Friday, 28 August 2009

A propósito do baile de máscaras

SR. DIRECTOR!

Muito agradecido por ter aceite a publicação desta carta no jornal que V. Excia dirige. Quando o meu telemóvel tocou, reparei que era a Zinha, uma minha antiga aluna da disciplina de língua inglesa. Após os cumprimentos de praxe, ela fez-me recordar de uma conversa que tivemos há muito tempo, numa das minhas lições. O título da lição era “cottage”, que em português significa casa de campo. A Zinha, quando ainda menina, dizia que o seu maior sonho seria ter uma. Como nunca se esqueceu dessa conversa, ligava agora para me convidar para inaugurar a sua “cottage”.

Maputo, Sexta-Feira, 28 de Agosto de 2009:: Notícias
Muito orgulhoso por ela ter-se recordado de mim, fiz-me presente no tal almoço de inauguração. E foi aí que aconteceu a história que eu queria contar. A meio da festa, para partilhar o corte do bolo, a Zinha e o namorado convidaram o irmão do DJ, o Dinho que, por coincidência, completava vinte e três anos naquele dia.

- Kota, chega aqui Kota - dizia o Dinho, chamando para perto de si um indivíduo de idade. Kota para aqui, Kota para acolá, abraços prolongados, pela forma carinhosa como se tratavam, eles só podiam ser pai e filho.

No momento em que a Zinha entregava a fatia de bolo ao namorado, nós, os convidados, como é tradição, gritámos para eles beijarem-se. O Dinho, ao lado, para incentivar o casal e numa atitude que considerámo-la engraçada, beijou o seu kota nas mãos. Com os nossos assobios e palmas cadenciadas, o casal acabou beijando-se. Mas qual não foi o meu espanto quando, num acto simultâneo, o Dinho e o tal “Kota” fizeram o mesmo, beijando-se fervorosamente na boca, como somente um casal apaixonado sabe fazer.

Um autêntico escândalo! O Dinho e o Kota, provavelmente animados pelo efeito do álcool, deixaram cair a máscara. Não eram pai e filho coisa nenhuma, eles eram obviamente um casal do mesmo sexo.
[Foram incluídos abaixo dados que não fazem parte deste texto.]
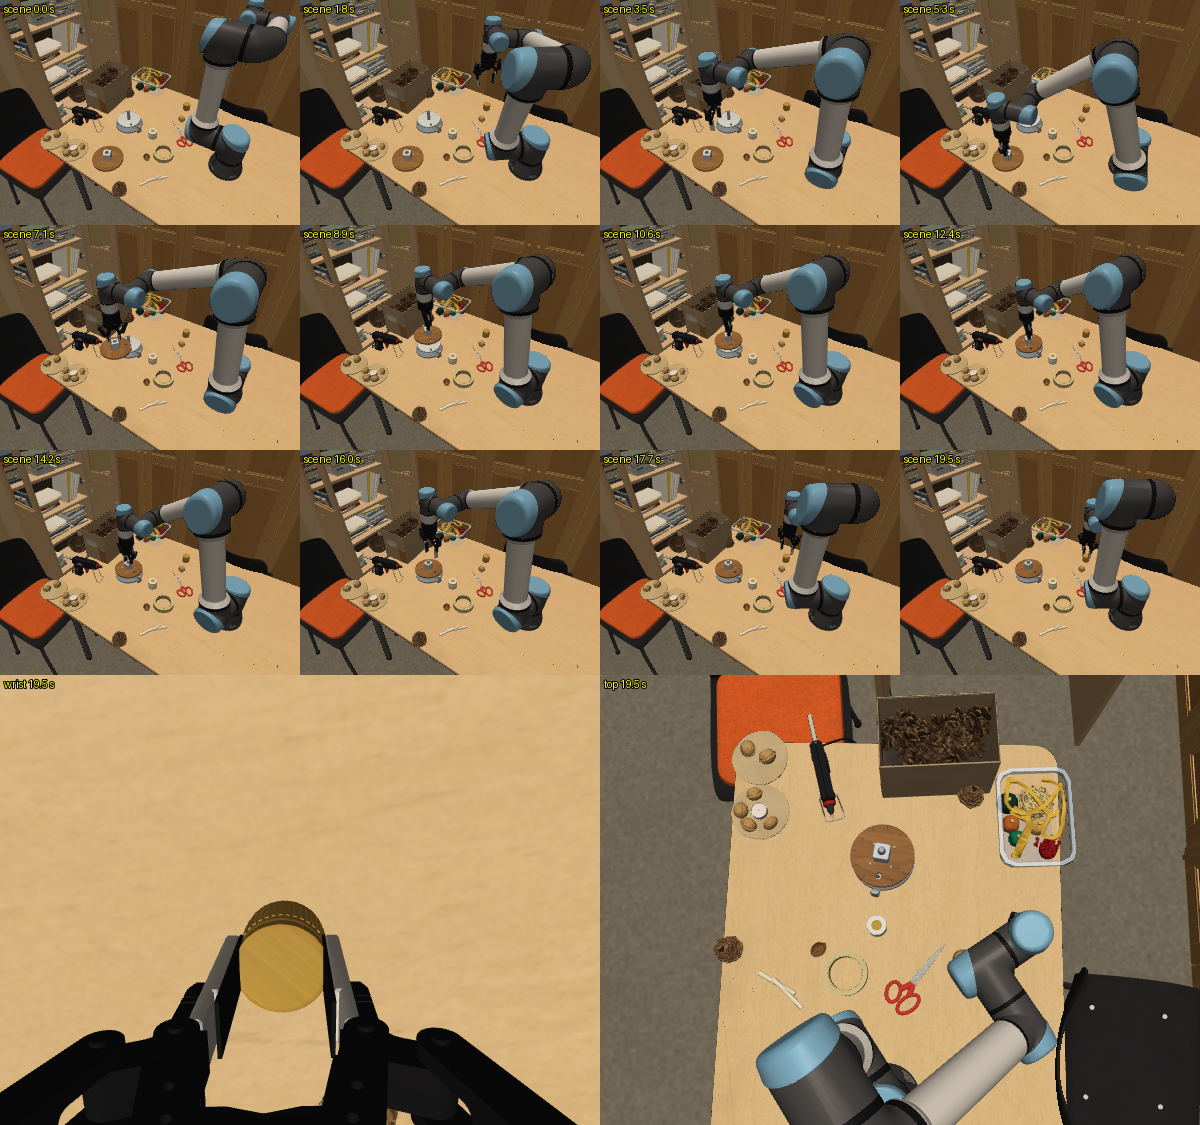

Não me contendo perante uma cena tão degradante, fui ter com a minha antiga aluna para manifestar a minha indignação. Só que ela, num tom de brincadeira, disse-me o seguinte:

- Professor, porque está tão preocupado com isso? Eu também beijei o meu namorado. Então, porque o Dinho não pode beijar o dele?

E muito mais séria a minha ex-aluna acrescentou:

- Sabe Professor, há um grupo de pessoas que vive num autêntico baile de máscaras. Por receio de estigmatização, elas têm duas vidas. Uma de dia para agradar à sociedade e outra à noite para se agradarem a si próprias. E com medo de se descobrirem ou de serem descobertas são essas pessoas as primeiras a condenarem às outras. Mas por mais esforço que façam, um dia a máscara cai.

- Ich! Acho que ela tem razão! - disse eu para com os meus botões. Por isso, antes que a minha máscara caísse, cortei a conversa. Peguei na dama que me acompanhava e de mãos dadas fomos para a pista. Ao som de “I will survive” beijámo-nos. Bailámos até ao anoitecer.